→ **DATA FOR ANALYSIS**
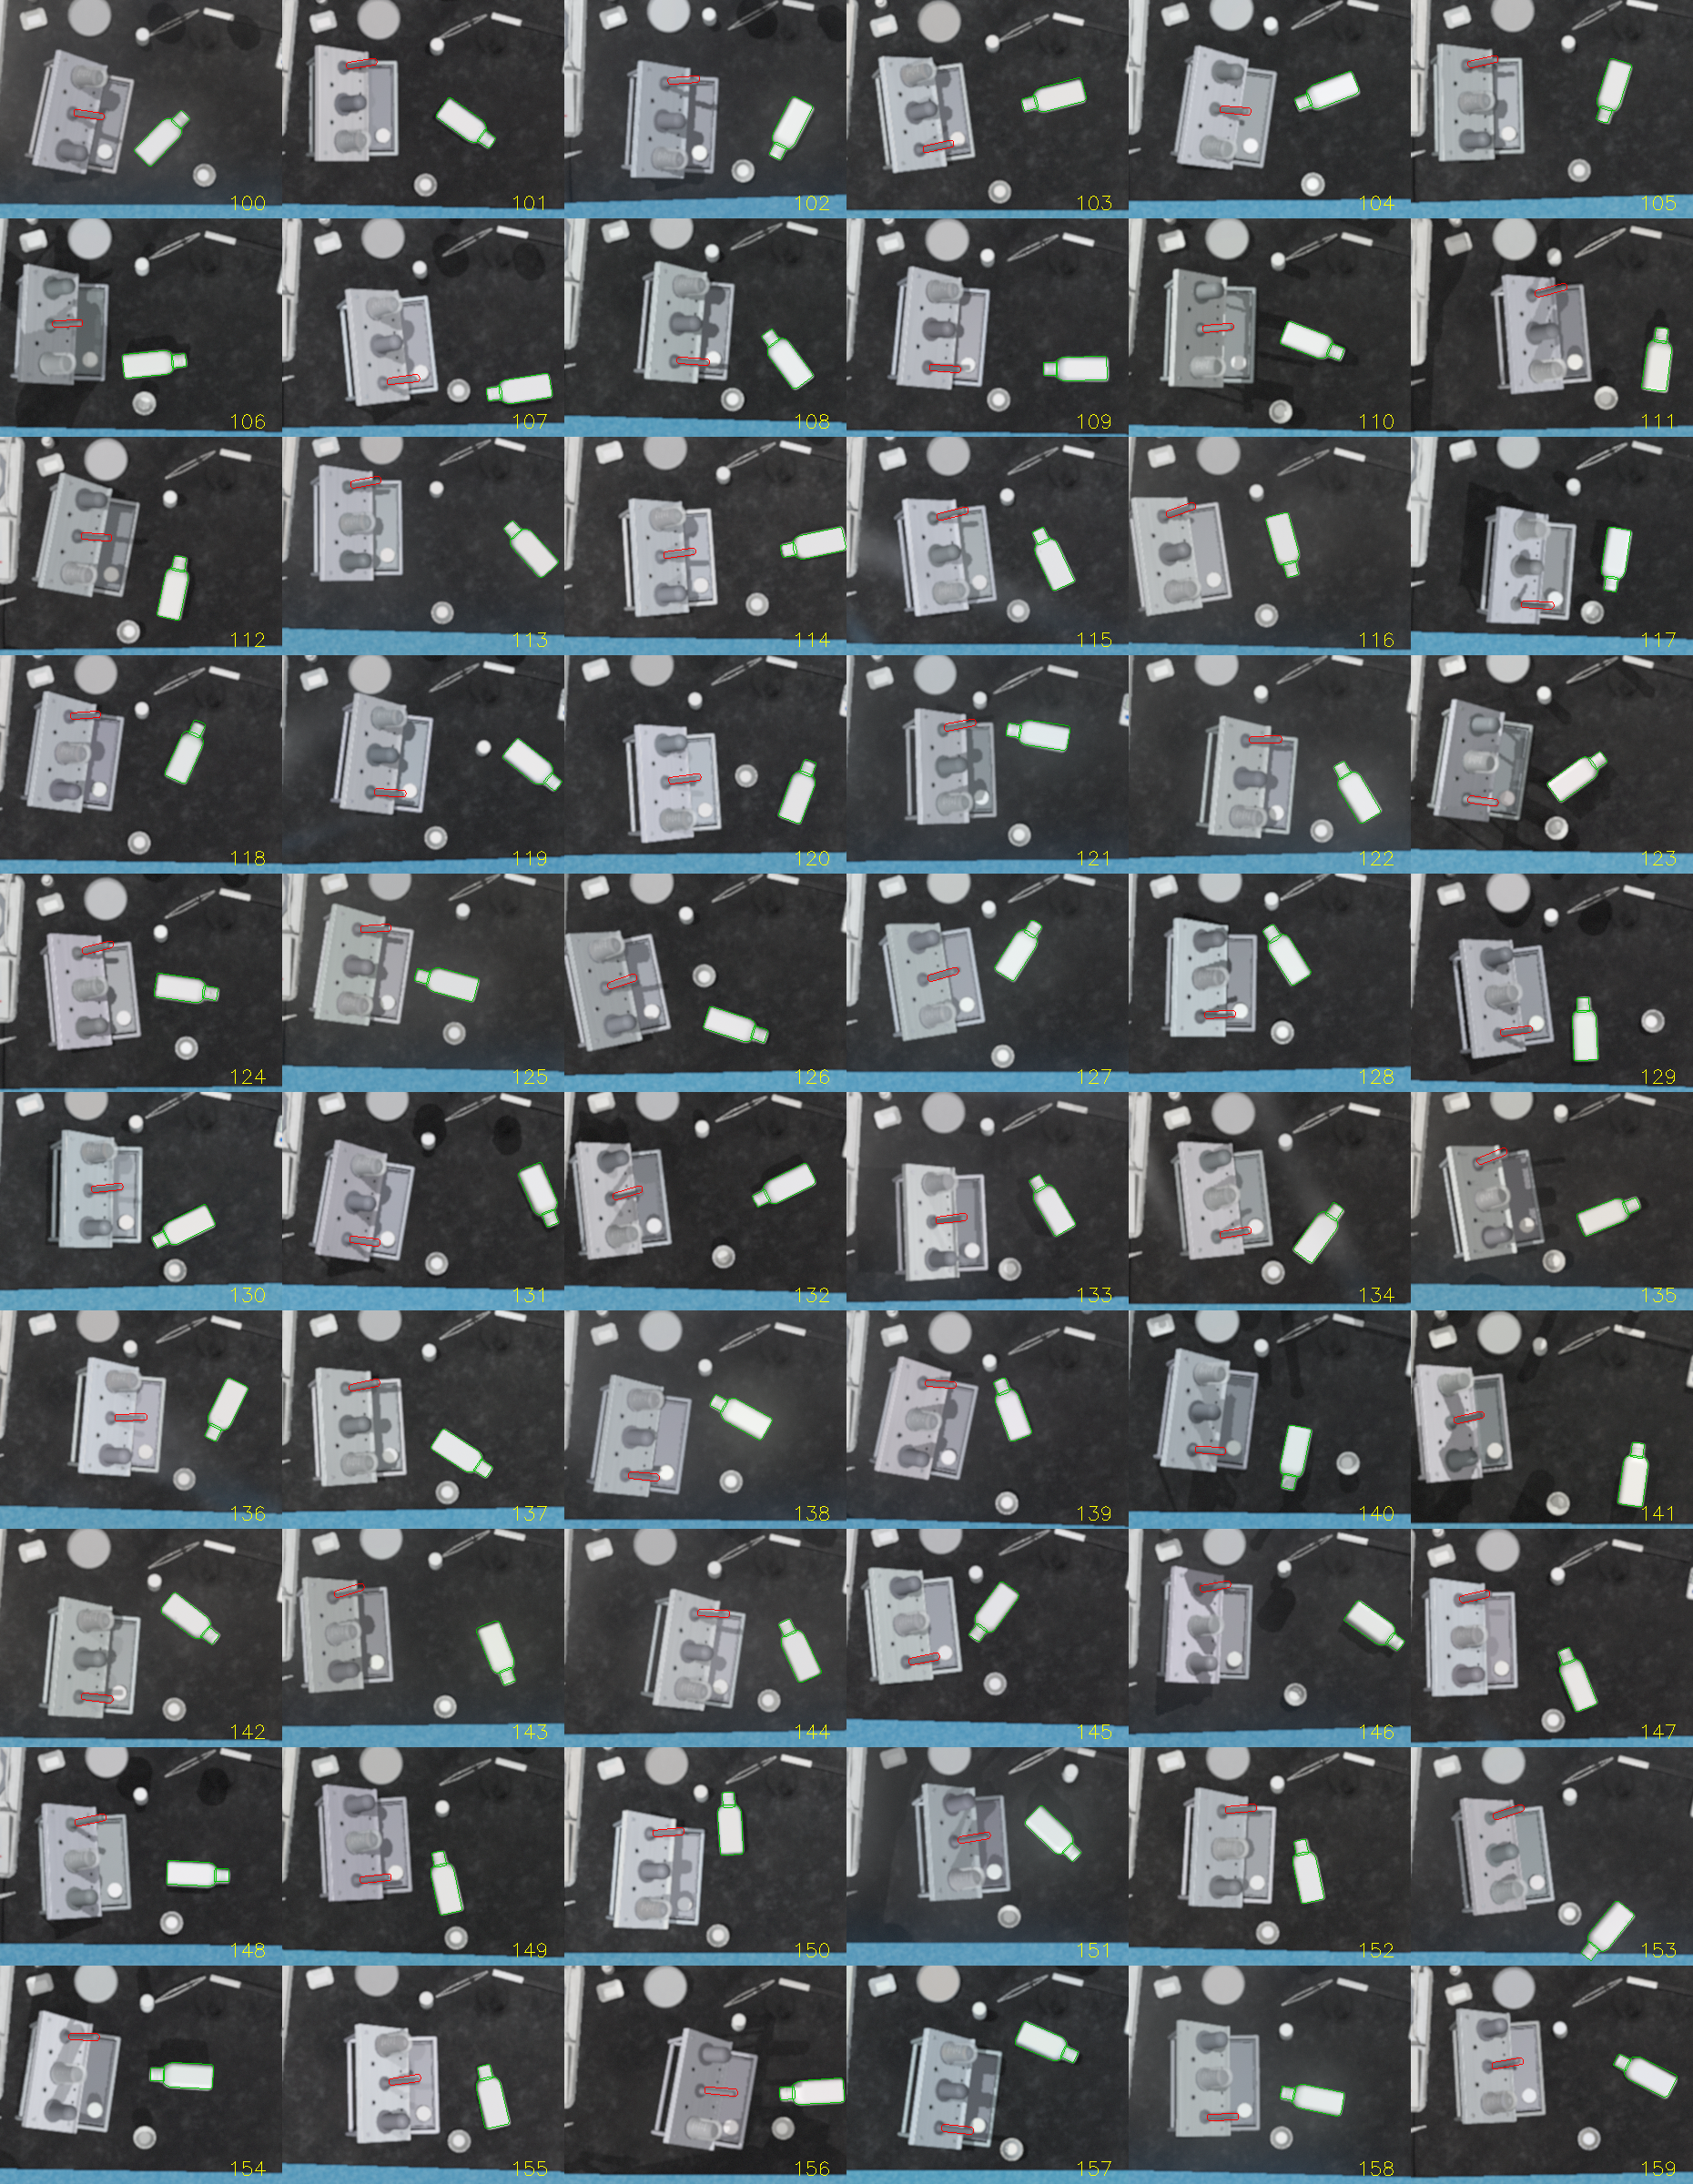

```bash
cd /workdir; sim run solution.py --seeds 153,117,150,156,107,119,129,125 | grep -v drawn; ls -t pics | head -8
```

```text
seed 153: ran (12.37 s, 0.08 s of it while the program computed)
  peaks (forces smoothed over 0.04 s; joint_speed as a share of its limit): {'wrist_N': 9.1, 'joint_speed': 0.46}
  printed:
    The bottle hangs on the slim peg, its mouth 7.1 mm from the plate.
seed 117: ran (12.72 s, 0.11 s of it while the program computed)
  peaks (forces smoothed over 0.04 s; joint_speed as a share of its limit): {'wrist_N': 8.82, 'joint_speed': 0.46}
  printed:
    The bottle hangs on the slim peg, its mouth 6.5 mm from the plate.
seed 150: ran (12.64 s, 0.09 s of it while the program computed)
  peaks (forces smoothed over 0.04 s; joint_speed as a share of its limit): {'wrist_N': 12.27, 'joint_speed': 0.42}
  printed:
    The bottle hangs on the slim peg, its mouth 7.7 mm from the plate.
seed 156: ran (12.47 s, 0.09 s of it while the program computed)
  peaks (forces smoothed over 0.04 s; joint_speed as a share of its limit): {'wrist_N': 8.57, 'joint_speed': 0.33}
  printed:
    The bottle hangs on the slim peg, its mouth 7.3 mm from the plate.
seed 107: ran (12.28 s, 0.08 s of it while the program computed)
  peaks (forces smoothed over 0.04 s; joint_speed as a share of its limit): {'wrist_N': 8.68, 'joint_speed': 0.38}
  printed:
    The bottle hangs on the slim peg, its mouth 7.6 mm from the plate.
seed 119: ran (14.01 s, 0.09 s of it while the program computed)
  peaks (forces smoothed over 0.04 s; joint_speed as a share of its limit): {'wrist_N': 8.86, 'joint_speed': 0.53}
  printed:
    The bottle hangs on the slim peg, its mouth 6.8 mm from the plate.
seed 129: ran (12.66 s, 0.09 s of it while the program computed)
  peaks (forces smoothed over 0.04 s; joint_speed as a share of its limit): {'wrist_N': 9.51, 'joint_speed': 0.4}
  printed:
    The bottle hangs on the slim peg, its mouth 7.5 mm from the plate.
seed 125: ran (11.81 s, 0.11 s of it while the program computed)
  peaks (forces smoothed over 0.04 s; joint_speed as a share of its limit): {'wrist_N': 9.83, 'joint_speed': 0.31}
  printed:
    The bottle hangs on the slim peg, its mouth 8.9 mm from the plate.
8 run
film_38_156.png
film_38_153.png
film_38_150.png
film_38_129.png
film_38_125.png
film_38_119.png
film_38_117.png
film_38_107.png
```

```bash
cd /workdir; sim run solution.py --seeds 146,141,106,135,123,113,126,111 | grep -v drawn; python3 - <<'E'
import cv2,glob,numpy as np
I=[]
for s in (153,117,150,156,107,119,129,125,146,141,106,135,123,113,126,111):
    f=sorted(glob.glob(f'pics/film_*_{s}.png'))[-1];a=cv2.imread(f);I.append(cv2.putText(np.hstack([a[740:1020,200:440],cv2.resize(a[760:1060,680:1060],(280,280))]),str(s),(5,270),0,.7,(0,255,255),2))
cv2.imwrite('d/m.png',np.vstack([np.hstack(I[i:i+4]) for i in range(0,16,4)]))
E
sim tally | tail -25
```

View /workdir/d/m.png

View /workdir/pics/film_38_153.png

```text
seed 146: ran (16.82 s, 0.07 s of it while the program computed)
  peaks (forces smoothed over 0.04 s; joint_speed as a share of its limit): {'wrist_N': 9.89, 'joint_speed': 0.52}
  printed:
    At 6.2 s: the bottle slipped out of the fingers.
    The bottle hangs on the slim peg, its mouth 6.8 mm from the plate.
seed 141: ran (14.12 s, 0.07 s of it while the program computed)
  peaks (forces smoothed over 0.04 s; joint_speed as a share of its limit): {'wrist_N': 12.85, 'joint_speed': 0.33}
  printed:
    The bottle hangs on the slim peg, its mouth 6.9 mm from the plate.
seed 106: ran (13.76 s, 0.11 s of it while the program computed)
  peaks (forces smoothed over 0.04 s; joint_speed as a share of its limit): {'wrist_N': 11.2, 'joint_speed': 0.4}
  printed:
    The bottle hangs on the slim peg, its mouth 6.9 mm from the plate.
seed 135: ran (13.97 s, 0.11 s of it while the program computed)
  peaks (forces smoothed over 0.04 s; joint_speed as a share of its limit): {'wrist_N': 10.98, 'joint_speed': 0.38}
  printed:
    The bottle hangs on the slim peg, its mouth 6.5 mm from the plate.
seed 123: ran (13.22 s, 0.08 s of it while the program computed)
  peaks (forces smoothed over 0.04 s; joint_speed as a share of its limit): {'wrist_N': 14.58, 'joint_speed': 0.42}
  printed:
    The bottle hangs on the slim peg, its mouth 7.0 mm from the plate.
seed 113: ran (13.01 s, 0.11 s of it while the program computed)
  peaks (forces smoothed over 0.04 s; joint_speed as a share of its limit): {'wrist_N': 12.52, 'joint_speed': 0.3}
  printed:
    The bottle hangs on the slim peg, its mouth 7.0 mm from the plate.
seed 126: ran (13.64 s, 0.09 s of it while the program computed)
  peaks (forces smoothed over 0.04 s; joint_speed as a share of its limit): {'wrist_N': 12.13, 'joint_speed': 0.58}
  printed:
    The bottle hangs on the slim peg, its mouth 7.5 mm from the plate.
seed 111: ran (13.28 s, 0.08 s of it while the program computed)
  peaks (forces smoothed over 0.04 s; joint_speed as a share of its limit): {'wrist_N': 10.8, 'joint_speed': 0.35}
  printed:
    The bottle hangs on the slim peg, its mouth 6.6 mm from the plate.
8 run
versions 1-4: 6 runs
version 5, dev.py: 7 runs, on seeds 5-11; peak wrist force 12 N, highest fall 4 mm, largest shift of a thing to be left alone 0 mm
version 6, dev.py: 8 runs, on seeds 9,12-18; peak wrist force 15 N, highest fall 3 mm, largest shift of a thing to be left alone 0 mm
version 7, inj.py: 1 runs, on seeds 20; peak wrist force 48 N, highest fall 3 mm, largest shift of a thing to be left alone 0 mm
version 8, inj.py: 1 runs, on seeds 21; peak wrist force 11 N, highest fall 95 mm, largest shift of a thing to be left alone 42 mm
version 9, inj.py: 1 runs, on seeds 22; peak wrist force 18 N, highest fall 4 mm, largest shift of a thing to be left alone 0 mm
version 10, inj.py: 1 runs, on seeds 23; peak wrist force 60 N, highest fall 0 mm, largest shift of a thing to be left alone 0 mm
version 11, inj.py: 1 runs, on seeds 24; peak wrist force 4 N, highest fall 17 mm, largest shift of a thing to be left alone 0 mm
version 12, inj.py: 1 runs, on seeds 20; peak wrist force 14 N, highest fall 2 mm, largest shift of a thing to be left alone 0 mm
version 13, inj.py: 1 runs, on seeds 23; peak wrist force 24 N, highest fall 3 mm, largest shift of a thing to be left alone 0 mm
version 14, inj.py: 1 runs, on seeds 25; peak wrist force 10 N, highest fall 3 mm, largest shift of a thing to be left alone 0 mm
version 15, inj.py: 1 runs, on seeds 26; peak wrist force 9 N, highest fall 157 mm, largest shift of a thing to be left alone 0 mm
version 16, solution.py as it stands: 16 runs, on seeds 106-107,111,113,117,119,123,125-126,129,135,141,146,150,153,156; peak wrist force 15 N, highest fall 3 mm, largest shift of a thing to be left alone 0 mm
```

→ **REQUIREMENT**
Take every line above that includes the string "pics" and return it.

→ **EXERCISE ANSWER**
cd /workdir; sim run solution.py --seeds 153,117,150,156,107,119,129,125 | grep -v drawn; ls -t pics | head -8
    f=sorted(glob.glob(f'pics/film_*_{s}.png'))[-1];a=cv2.imread(f);I.append(cv2.putText(np.hstack([a[740:1020,200:440],cv2.resize(a[760:1060,680:1060],(280,280))]),str(s),(5,270),0,.7,(0,255,255),2))
View /workdir/pics/film_38_153.png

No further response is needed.